Breastless

Breastless December 11, 2012

Rest on the Flight into Egypt Netherlandish School, circa 1500 Courtesy Wikimedia Commons

David Gibson highlights a long-missing piece of Christian iconography:

At its heartwarming core, Christmas is the story of a birth: the tender relationship between a new mother and her newborn child.

Indeed, that maternal bond between the Virgin Mary and the baby Jesus has resonated so deeply across the centuries that depicting the blessed intimacy of the first Noel has become an integral part of the Christmas industry.
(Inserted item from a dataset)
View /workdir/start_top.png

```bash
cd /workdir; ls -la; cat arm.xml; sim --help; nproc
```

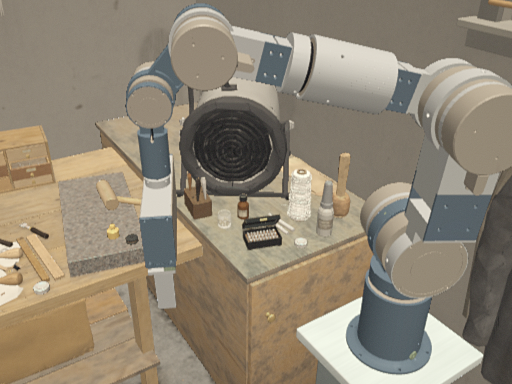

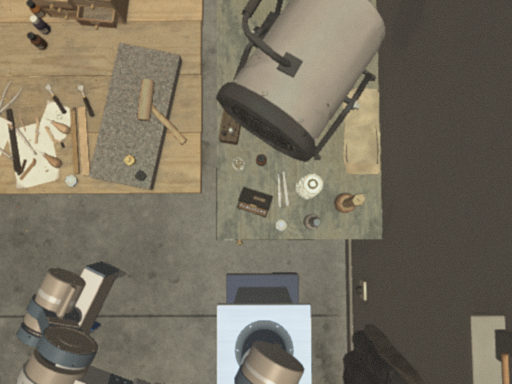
Yet all the familiar scenes associated with the holy family today – creches and church pageants, postage stamps and holiday cards – are also missing an obvious element of the mother-child connection that modern Christians are apparently happy to do without: a breast-feeding infant.

Read the remainder of Gibson’s piece HERE.
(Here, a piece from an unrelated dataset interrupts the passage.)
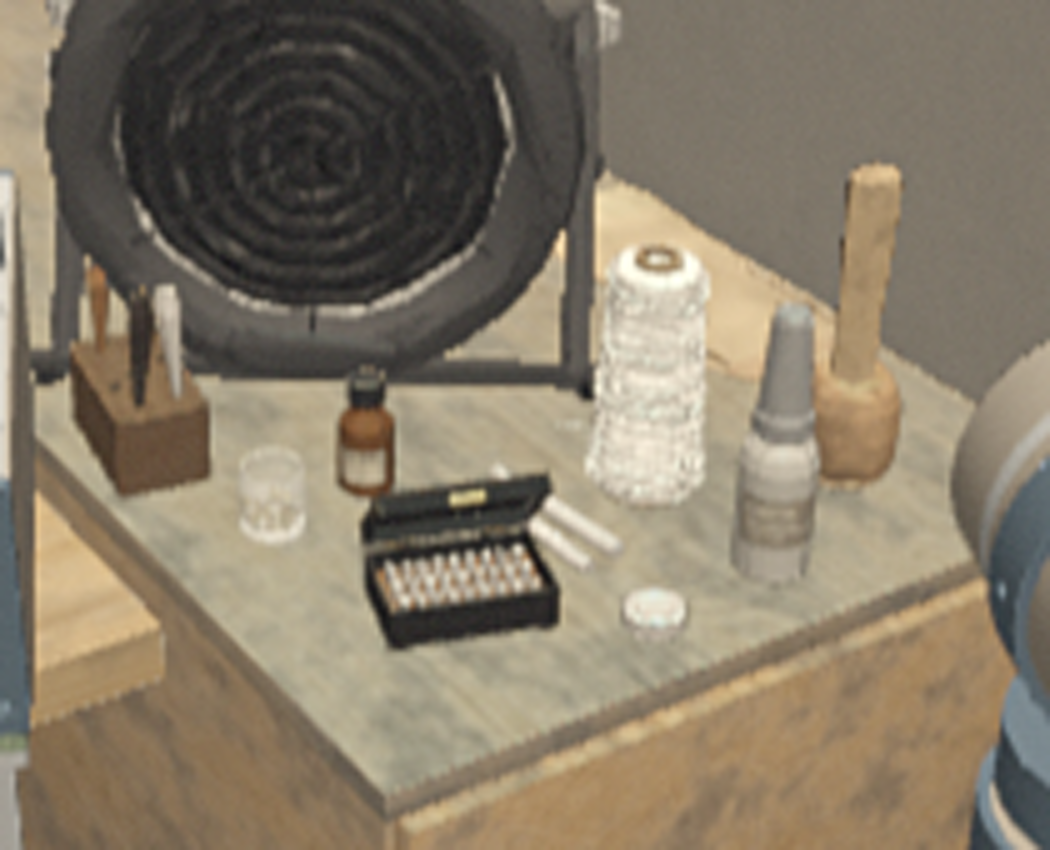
This is nicely complemented by a page devoted to Maria Lactans on the “Fisheaters” website, which includes a portion of a hymn by St. Ephraem the Syrian (306 – 373):

Mary bore a mute Babe
though in Him were hidden all our tongues.
Joseph carried Him,
yet hidden in Him was a silent nature older than everything.
The Lofty One became like a little child,
yet hidden in Him was a treasure of Wisdom that suffices for all.
He was lofty
but He sucked Mary’s milk,
and from His blessings all creation sucks.